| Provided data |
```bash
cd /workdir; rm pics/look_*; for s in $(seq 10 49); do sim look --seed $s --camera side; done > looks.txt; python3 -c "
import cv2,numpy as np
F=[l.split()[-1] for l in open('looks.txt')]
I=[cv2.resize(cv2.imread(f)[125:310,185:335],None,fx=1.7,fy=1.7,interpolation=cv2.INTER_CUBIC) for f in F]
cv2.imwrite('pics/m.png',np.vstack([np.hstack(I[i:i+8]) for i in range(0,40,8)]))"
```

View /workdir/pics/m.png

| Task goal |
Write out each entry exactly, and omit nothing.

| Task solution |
```bash
cd /workdir; rm pics/look_*; for s in $(seq 10 49); do sim look --seed $s --camera side; done > looks.txt; python3 -c "
import cv2,numpy as np
F=[l.split()[-1] for l in open('looks.txt')]
I=[cv2.resize(cv2.imread(f)[125:310,185:335],None,fx=1.7,fy=1.7,interpolation=cv2.INTER_CUBIC) for f in F]
cv2.imwrite('pics/m.png',np.vstack([np.hstack(I[i:i+8]) for i in range(0,40,8)]))"
```

View /workdir/pics/m.png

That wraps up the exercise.